Who is this Mother who lived in a shoe? What is the shoe? Who are the many children? Mother Nature, friends, living in the universe around us, which is called a shoe in this tale because it is the outward vehicle in which Mother Nature works; just so does the shoe protect the foot and clothe it and carry the body along to other scenes and views. This is evolution expressed under the metaphor of a shoe. Do you know that an ancient name for body was "bearer," or "carrier" or "vehicle"? In other legends of this type the word 'shoe' is not used, but the carrier or bearer or body is spoken of as a garment or a veil or a mist, or something like that; but the idea is essentially the same.

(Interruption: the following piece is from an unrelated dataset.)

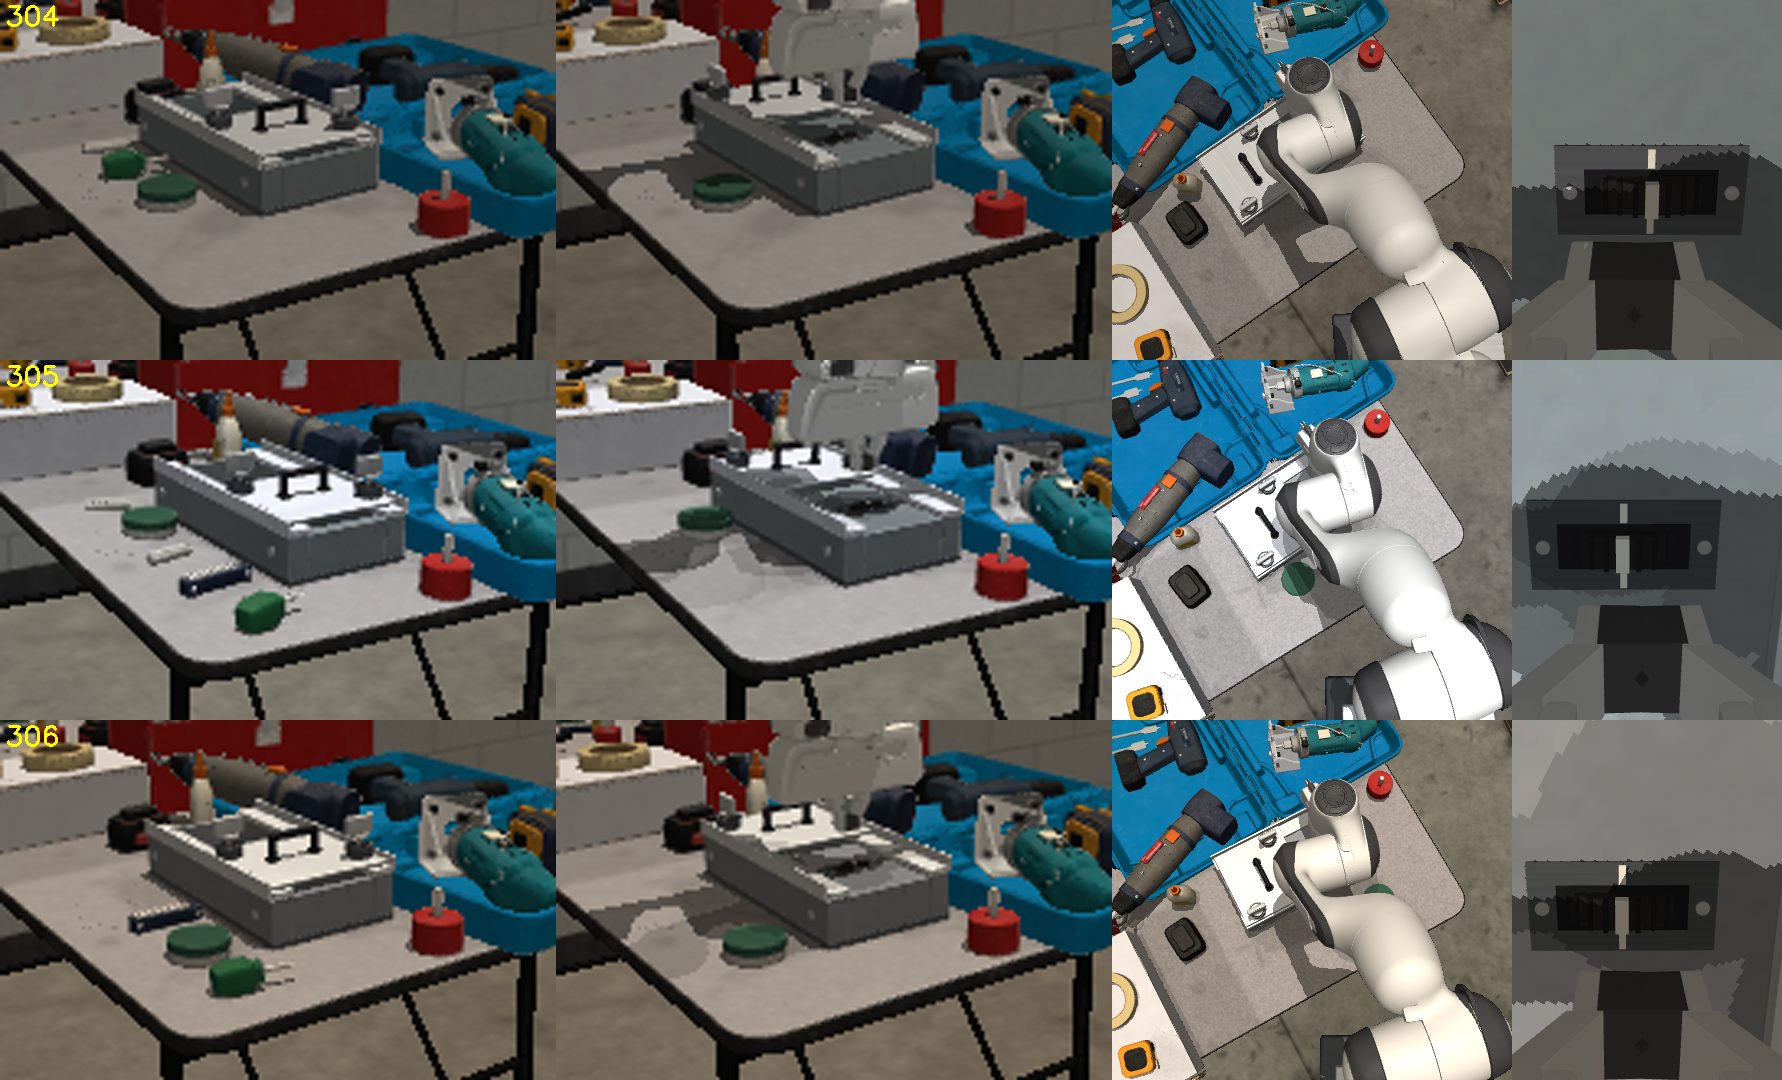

You could not readily tell a child in philosophical and religious terminology, with words an inch or two long, the great truths of nature. Its mind has not been sophisticated enough to misunderstand nature after that manner. It would not understand the language you are talking to it. But you can teach it precisely the same truths of nature by figures of speech, by metaphors, by tales, and the things thus taught will remain in the mind.

The child will think about them, it will remember them, it will remember the doggerel; but something of far greater value than this remains: its consciousness has been awakened by the intuitive working of the spiritual purpose inside the meaning of these metaphors, tales, stories, etc., if they are indeed true fairy tales.

You don't have to explain to a child the ethical meaning of a fairy tale, in fact it would be unwise to attempt to do so, unless it asked you so to do. Then you would have to do the best you could. Meanwhile, don't bewilder it. Allow it to think for itself first, and to develop the wish or desire for a larger understanding. Overtaxing or bewildering a child's mind with the patter and lingo of grownups, that grownups themselves don't understand, is not Raja-Yoga education or instruction.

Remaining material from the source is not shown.